Я думаю, обусловленные течением жизни сцены, когда человек, которого некто послал убить, неожиданно появляется перед пославшим и призывает его к ответу, изрядны, они, скажем так, весьма любопытны и содержательны. Что они насыщены разнообразными и чрезвычайно важными и полезными, как предмет изучения, эмоциями, в пояснениях не нуждается. Они не столь уж часты, и, кроме того, до крайности желательно наличие мастера, способного как нельзя лучше запечатлеть указанный сюжет во всем апофеозе заложенных в нем возможностей и с неизбежной остротой проявляющихся свойств и качеств. В нашем случае такого мастера не оказалось на месте замечательного происшествия, а из участников никто — ни стройный и величавый даже при всей своей рафинированности и кажущейся изнеженности офицер, ни вспыльчивый и туповатый прокурор, ни ужасно перетрусивший Виталий Павлович — просто по своим природным задаткам, да и в силу их роли в уникальной сцене, не сподобились бы на откровенное, добросовестное и, главное, вдохновенное описание. Имей же мы теперь точнейшую картину произошедшего в роскошном дугинском особняке, как, ей-богу, это существенно было бы для хирургически аккуратного отделения достоверности от домыслов и завиральной молвы и вообще для верной оценки творящихся в нашем мире дел. Это не значит, что сцена осталась неизвестной и все, что о ней рассказывается, — вымысел, как раз наоборот, она описана с заметной тщательностью, прилежно; не беда, в конце концов, и то, что мы не находим в этом описании особого вдохновения и надлежащего мастерства. Но сколько в нем противоречий и подозрительных заминок, спотыканий, наводящих на мысль, что нам приходится иметь дело с неким набором пробелов, а то и с проблематичностью, так и не нашедшей ни впечатляющего отображения, ни сколько-то достойного разрешения. Сразу видать: не Данте потрудился. Сцена, прямо сказать, адская, но где же вполне заслуженные адом изображения? Что указывает на неразрывную связь этой сцены с породившим ее миром вещей и явлений, то есть на некоторым образом возможное возвращение из несколько фантастического апофеоза в нашу действительность? Почему не показан исход в чистилище, хотя бы и отрицаемое догматами нашей веры, и в самый, позволим себе так выразиться, рай?
* * *
Картина, как бы взяв обязательство неукоснительно следовать малой значительности нашего земного существования, опирается на такие мелочи и ничтожные оттенки, что, глядя на нее, трудно разобраться даже в очевидных вещах, например, струсил ли в самом деле Виталий Павлович, который не только во многом срежиссировал эту сцену, но и должен был, подчиняясь ее логике, великолепно, неподражаемо и незабываемо изобразить собой бедовую голову, принимающую страшные удары судьбы. В известной сцене явления каменного гостя, что бы этот последний ни делал и ни изображал, он в любом случае только жуток — просто по навязанной ему роли выходца из чудовищного мира смерти, зато у Дон Жуана полно возможностей показать себя во всей красе жизненности, в буйстве красок, как бы пляшущим на неистощимо богатой палитре человеческих чувств и страстей.
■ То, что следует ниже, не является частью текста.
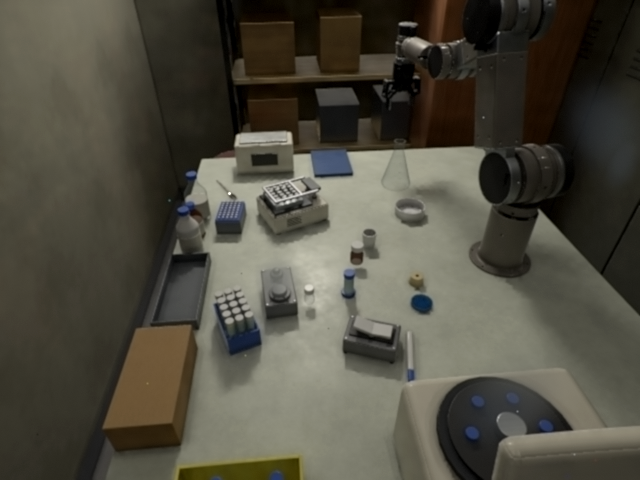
Иными словами, Виталию Павловичу тоже предлагалось стать чем-то нарицательным, вечным героем, классическим персонажем, и разве тот факт, что его, главным образом, усилиями мы подведены к описываемой сцене, не свидетельствует о желании этого господина стать таким героем, а то и об уверенности, что он уже давно им стал? А мы, однако, не видим ясно, чтобы он струсил, поскольку нельзя было не струсить при виде уже занесенного им в скорбный синодик подполковника, не видим, чтобы он затем с достойной великого артиста выразительностью взял себя в руки, принялся хорохориться, насмешничать, юродствовать и, после разных взбрыков и мнимо героических выплесков, соизволил должным образом отправиться в ад. Если же ад — всего лишь некое преувеличение и говорится о нем, как правило, для красного словца, и мы в действительности, допустим, ведать не ведаем, что ждет Виталия Павловича в следующее мгновение, в следующей сцене, то… увы… о боги, вот и повод споткнуться и чуть ли не умолкнуть, как если бы нет ни малейшей возможности продолжить начатую мысль!